In recent years, China has also explored the practical implementation of sponge cities. In Shanghai, country parks emerged as important ecological spaces for urban-rural development as a result of land remediation and village development strategies [15,16]. These parks play an important role in mitigating flood risks and improving resilience in both urban and rural areas [17,18]. However, despite their designation as pivotal nodes within the Basic Ecological Net-work Plan for Shanghai’s rural areas, country parks often face the threat of conversion into construction land due to their integration of ecological, production, and living functions. Accordingly, this study endeavors to examine the impact of land use changes on flood regulation at a localized spatial scale, aiming to offer insights into precise spatial control policies for reducing flood risk. The study area selected for this analysis is Pujiang Country Park, situated closest to the urban built-up area. Utilizing scenario-based methodologies, the study evaluates the effects of various land use scenarios on flood regulation across five 1-h stormwater scenarios, each with return periods of 2 years, 5 years, 10 years, 20 years, and 50 years. These land use scenarios include the natural state, full urbanization, and country park planning. The findings of this research have the potential to inform decision-making processes aimed at stabilizing urban ecological spaces, establishing reasonable urban growth boundaries, and enhancing flood risk resilience in suburban areas.

2. Materials and Methods

2.1. Study Area

Pujiang Country Park is an important ecological node at the intersection of the Shanghai Municipal Ecological Spacing Belt, Suburban Green Ring, Dazhi River Ecological Corridor, and Jinhui Port Ecological Corridor. As a spacing green belt, it connects the central city with the peripheral green spaces and acts as a buffer, curtailing the unchecked expansion of the main urban area. The park is located in the southeastern part of Minhang District and the western part of Pujiang Town (Figure 1), with the central area of Pujin Street to the north, the Luhui community and large residential communities to the south, Huangpu River to the west, and the old community of Tanjiagang to the east. The area is about 15.2 km², with a registered population of 25,400, a foreign population of 10,700, and an agricultural population of 0.56 million [19]. Characterized by low and flat terrain, with elevations ranging from 2.4 to 3.0 meters, the park features five land use/cover types: farmland, water bodies, construction land, green spaces, and bare land. The region is susceptible to waterlogging during periods of extreme precipitation and inadequate drainage, particularly in summer. With the urbanization of the suburbs, the risk of flooding in the area continues to escalate.

2.2. Data

Research data comprises multiple types, including land use data, soil data, elevation data, precipitation, and building data. First, land use data were derived from Shanghai Minhang District Planning and Natural Resources Bureau, including land use vector data in 2013 (Figure 2a) and Pujiang Country Park planning data (Figure 2b). The spatial resolution of land use data is set at 10 m by 10 m. Importantly, the utilization of land use data from 2013 is selected based on the fact that the project of Pujiang Country Park was approved but has not yet been constructed this year, which aligns with the design parameters for scenario N.

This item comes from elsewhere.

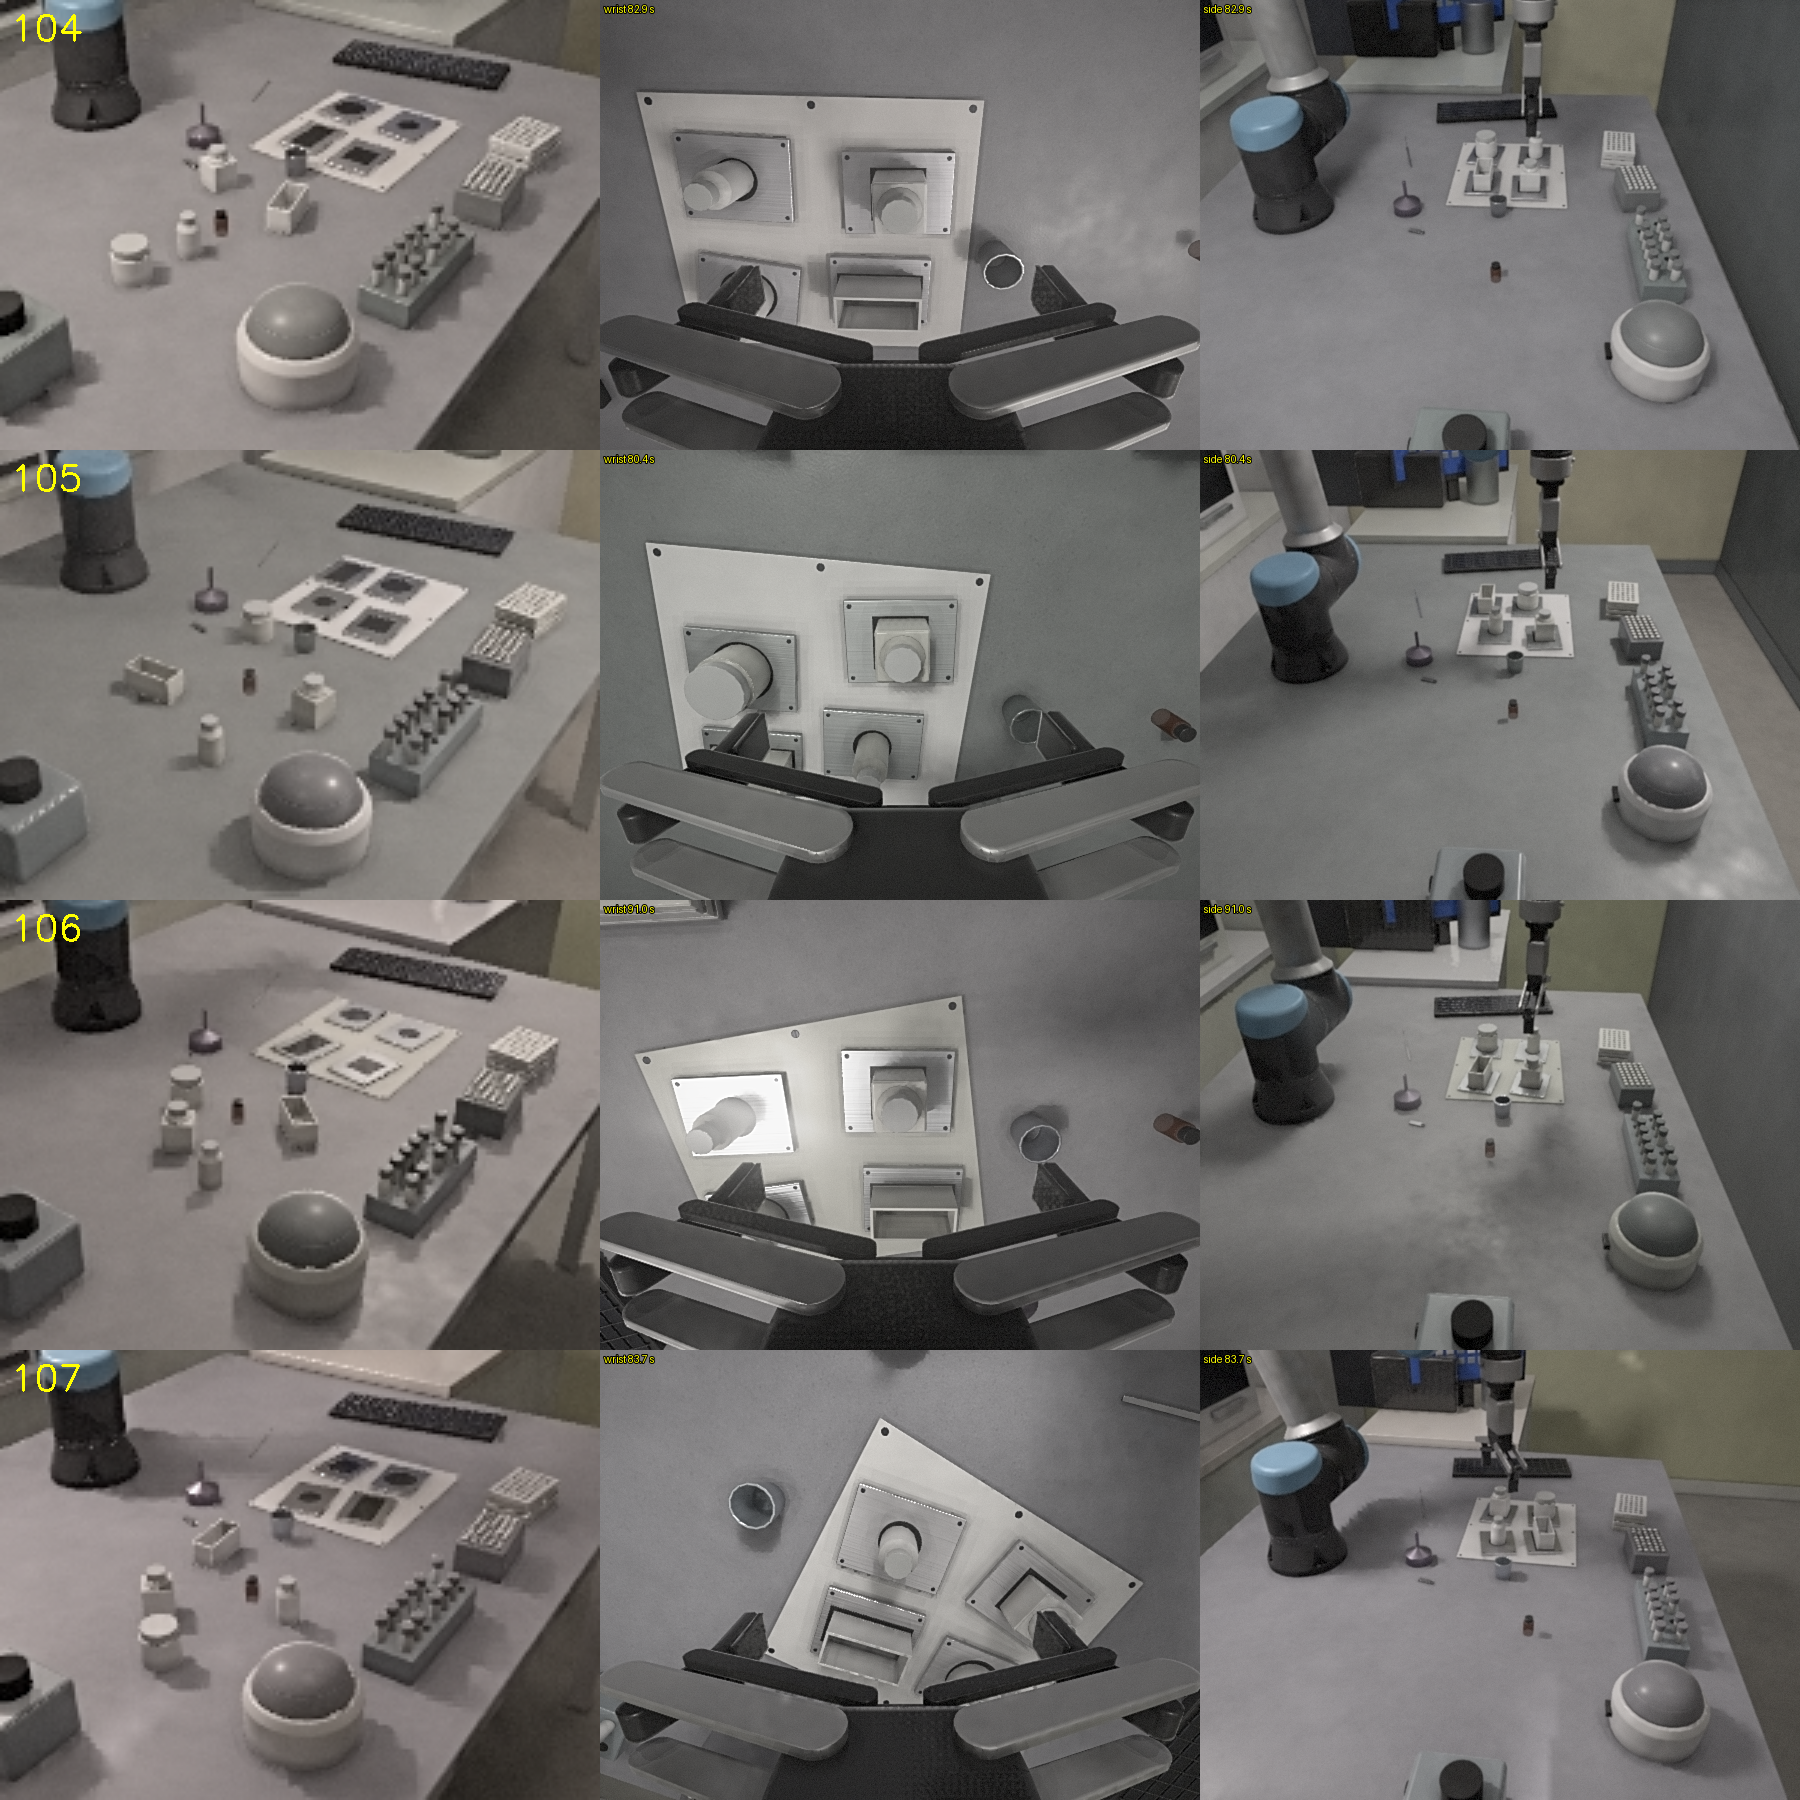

Second, soil data were obtained from the Nanjing Soil Institute of the Chinese Academy of Sciences. In conjunction with the research conducted by Hou et al. (1992) titled ‘Shanghai Soil’ [20], the soil types in Pujiang Country Park were classified into four distinct categories (labeled as A, B, C, and D). This categorization was based on the criteria outlined by the Soil Conservation Service (SCS) model. In this classification, ‘tidal sandy mud’ falls under category A, ‘dredged ash tidal soil’ is assigned to category B, ‘yellow mud’ is designated as category C, and ‘inland lakes’ are classified under category D. These categories were determined based on the unique properties and minimum infiltration rates of each soil type, facilitating effective land management and environmental planning.

Third, elevation data utilized in this study, comprising the 1:10,000 topographic map (2010) and lidar data (2010), were obtained from the Shanghai Institute of Surveying and Mapping [21]. Initially, the original lidar data underwent pre-processing to eliminate non-topographic features, ensuring the accuracy and reliability of the dataset. Subsequently, the 1:10,000 topographic map was utilized to validate the calibration of the acquired data. To fulfill the specific requirements of this study, the nearest neighbor resampling method was applied to acquire elevation data with a spatial resolution of 1 m (Figure 2c).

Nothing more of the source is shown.